Here is a code sample:
function changeLanguage(url, newLang) {
var url = url.split('/');
url[3] = newLang;
return url.join('/');
}
changeLanguage('http://localhost:7007/en/Product/Detail/1038','Fr');
Note: I originally wrote "splice" instead of "join" in my response.
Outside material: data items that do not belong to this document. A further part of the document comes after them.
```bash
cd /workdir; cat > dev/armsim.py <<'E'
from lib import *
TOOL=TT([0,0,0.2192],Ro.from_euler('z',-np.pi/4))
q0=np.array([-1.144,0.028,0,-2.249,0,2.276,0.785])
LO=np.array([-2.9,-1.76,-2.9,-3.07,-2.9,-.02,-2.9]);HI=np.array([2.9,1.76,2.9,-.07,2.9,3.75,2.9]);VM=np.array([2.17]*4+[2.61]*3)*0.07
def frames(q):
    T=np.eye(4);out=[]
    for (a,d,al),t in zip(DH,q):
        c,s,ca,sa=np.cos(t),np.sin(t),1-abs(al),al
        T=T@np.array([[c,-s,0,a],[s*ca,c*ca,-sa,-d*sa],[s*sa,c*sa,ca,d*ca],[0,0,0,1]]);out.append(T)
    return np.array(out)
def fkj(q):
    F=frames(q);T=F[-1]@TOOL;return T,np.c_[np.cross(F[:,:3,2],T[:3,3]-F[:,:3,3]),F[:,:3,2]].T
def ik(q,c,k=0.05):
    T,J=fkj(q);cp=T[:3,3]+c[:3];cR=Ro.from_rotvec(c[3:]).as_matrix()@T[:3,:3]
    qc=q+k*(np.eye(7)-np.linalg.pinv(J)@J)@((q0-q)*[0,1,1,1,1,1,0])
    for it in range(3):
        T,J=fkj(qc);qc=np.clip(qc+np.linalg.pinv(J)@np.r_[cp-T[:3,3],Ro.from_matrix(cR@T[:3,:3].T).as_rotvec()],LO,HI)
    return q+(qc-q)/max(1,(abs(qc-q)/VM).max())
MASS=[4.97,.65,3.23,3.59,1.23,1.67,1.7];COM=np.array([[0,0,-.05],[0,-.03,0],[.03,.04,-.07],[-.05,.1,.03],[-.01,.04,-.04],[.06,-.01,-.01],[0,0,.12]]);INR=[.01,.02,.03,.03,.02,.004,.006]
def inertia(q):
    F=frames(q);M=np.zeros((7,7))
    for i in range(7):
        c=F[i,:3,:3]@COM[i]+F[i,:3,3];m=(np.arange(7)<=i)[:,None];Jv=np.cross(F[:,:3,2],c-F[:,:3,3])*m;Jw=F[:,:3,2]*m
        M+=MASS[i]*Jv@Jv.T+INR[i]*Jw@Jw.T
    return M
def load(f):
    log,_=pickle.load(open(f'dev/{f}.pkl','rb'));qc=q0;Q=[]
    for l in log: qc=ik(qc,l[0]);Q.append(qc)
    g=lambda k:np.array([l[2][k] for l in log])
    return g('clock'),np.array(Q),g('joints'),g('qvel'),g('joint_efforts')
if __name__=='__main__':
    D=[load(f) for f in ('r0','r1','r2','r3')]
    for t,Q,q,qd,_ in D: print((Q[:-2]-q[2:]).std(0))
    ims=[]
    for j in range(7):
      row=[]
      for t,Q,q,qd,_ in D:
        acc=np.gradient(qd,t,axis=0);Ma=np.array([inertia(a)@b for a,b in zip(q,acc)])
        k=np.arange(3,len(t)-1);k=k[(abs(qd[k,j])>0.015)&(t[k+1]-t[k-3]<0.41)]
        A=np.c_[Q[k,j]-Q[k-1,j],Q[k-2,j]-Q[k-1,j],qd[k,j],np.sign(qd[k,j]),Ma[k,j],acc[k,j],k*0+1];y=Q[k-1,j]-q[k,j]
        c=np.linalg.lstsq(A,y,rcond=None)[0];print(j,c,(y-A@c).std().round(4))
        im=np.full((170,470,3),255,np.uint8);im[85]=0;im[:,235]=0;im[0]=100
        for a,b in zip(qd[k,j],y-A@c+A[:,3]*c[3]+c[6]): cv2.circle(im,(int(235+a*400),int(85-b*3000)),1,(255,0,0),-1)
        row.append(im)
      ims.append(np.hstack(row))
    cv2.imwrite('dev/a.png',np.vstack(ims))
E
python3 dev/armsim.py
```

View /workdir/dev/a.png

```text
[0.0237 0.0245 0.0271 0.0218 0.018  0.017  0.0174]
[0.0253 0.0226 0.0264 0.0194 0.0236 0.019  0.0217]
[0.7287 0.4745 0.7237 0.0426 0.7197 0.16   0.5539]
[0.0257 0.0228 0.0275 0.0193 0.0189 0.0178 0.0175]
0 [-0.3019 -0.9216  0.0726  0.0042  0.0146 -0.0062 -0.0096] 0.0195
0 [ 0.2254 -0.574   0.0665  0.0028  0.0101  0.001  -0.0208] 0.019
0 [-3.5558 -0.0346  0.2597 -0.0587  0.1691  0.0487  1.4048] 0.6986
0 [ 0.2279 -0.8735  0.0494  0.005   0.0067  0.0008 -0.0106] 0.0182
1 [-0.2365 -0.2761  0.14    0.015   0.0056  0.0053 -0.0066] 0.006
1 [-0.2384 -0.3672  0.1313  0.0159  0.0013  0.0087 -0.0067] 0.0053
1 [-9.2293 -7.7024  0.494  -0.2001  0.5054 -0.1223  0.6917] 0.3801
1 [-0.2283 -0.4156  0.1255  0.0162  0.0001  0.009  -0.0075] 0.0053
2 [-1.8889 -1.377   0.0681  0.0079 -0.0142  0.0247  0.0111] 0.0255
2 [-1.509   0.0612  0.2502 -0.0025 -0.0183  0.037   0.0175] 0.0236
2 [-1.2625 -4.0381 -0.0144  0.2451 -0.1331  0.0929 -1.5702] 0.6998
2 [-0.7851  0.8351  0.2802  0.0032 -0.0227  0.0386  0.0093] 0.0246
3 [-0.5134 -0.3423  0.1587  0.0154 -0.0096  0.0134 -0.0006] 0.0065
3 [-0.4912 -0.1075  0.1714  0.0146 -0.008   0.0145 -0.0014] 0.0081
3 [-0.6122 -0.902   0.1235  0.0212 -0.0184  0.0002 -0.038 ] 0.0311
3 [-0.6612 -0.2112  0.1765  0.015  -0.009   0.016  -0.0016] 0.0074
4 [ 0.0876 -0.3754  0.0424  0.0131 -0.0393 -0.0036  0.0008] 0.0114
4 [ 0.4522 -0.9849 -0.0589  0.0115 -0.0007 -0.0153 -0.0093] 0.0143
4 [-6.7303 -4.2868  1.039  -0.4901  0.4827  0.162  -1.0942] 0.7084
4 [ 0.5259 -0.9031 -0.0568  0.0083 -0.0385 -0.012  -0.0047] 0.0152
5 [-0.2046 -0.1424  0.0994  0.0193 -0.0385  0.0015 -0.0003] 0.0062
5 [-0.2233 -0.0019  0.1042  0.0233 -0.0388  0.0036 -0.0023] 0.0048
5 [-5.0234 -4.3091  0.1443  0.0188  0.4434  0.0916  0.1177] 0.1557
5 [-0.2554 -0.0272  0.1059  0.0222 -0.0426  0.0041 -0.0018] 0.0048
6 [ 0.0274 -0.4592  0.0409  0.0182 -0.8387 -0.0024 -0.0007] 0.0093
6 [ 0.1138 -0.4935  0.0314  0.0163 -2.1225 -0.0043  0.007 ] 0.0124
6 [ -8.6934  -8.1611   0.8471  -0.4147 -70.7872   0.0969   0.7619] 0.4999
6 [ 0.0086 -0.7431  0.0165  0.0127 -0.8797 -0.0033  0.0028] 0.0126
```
Join is the correct method.
Comments
Here is a function that processes any number of URLs within a string, and replaces the language part (the first part of path), only if exists and is from 2 to 4 chars long:
function changeLanguage(text, lang) {
return text.replace(
/\b(\w+:\/\/[^\/]+\/)[A-Z]{2,4}(?=[\/\s]|$)/gim,
'1ドル' + lang);
}
Edit: Converted to function format.
Comments
Use this regex:
target =
target.replace(/(https?:\/\/[^/]+)\/?([^/]*)(.*)/gi, '1ドル/' + lang + '3ドル');
if e.g. lang='fr'
then target
holds http://localhost:7007/fr/Product/Detail/1038
value;
1 Comment
/(https?:\/\/[^/]+\/?)([^/]+)(.*)/gim
doesn't work if the URL path is empty. (The regex does not require a /
) Given the URL: http://localhost:7007
this returns http://localhost:700fr
.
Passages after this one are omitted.